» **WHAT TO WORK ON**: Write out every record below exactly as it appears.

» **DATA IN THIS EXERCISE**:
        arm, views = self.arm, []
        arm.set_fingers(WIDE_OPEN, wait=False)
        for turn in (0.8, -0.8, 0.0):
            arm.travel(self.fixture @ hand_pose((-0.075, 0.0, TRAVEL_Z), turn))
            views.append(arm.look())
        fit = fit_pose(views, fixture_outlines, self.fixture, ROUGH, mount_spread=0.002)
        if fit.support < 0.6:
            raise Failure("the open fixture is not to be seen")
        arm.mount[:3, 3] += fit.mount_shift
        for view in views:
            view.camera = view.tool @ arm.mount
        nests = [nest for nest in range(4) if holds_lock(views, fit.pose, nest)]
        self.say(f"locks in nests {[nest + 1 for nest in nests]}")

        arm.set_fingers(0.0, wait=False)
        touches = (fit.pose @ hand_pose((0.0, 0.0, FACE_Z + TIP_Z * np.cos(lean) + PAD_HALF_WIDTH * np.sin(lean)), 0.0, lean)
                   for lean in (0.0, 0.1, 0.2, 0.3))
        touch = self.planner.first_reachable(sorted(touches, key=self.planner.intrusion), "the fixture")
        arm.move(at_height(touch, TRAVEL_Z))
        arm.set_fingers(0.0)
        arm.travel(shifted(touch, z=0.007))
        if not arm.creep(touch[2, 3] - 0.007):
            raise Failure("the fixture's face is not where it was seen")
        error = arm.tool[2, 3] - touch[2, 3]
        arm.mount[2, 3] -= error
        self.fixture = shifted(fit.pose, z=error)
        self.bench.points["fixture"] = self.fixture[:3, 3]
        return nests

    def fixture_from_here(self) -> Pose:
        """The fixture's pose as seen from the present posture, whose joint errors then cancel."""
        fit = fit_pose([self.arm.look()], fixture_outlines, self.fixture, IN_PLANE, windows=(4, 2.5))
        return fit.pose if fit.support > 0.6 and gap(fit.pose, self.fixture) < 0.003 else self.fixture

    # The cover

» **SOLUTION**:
        arm, views = self.arm, []
        arm.set_fingers(WIDE_OPEN, wait=False)
        for turn in (0.8, -0.8, 0.0):
            arm.travel(self.fixture @ hand_pose((-0.075, 0.0, TRAVEL_Z), turn))
            views.append(arm.look())
        fit = fit_pose(views, fixture_outlines, self.fixture, ROUGH, mount_spread=0.002)
        if fit.support < 0.6:
            raise Failure("the open fixture is not to be seen")
        arm.mount[:3, 3] += fit.mount_shift
        for view in views:
            view.camera = view.tool @ arm.mount
        nests = [nest for nest in range(4) if holds_lock(views, fit.pose, nest)]
        self.say(f"locks in nests {[nest + 1 for nest in nests]}")

        arm.set_fingers(0.0, wait=False)
        touches = (fit.pose @ hand_pose((0.0, 0.0, FACE_Z + TIP_Z * np.cos(lean) + PAD_HALF_WIDTH * np.sin(lean)), 0.0, lean)
                   for lean in (0.0, 0.1, 0.2, 0.3))
        touch = self.planner.first_reachable(sorted(touches, key=self.planner.intrusion), "the fixture")
        arm.move(at_height(touch, TRAVEL_Z))
        arm.set_fingers(0.0)
        arm.travel(shifted(touch, z=0.007))
        if not arm.creep(touch[2, 3] - 0.007):
            raise Failure("the fixture's face is not where it was seen")
        error = arm.tool[2, 3] - touch[2, 3]
        arm.mount[2, 3] -= error
        self.fixture = shifted(fit.pose, z=error)
        self.bench.points["fixture"] = self.fixture[:3, 3]
        return nests

    def fixture_from_here(self) -> Pose:
        """The fixture's pose as seen from the present posture, whose joint errors then cancel."""
        fit = fit_pose([self.arm.look()], fixture_outlines, self.fixture, IN_PLANE, windows=(4, 2.5))
        return fit.pose if fit.support > 0.6 and gap(fit.pose, self.fixture) < 0.003 else self.fixture

    # The cover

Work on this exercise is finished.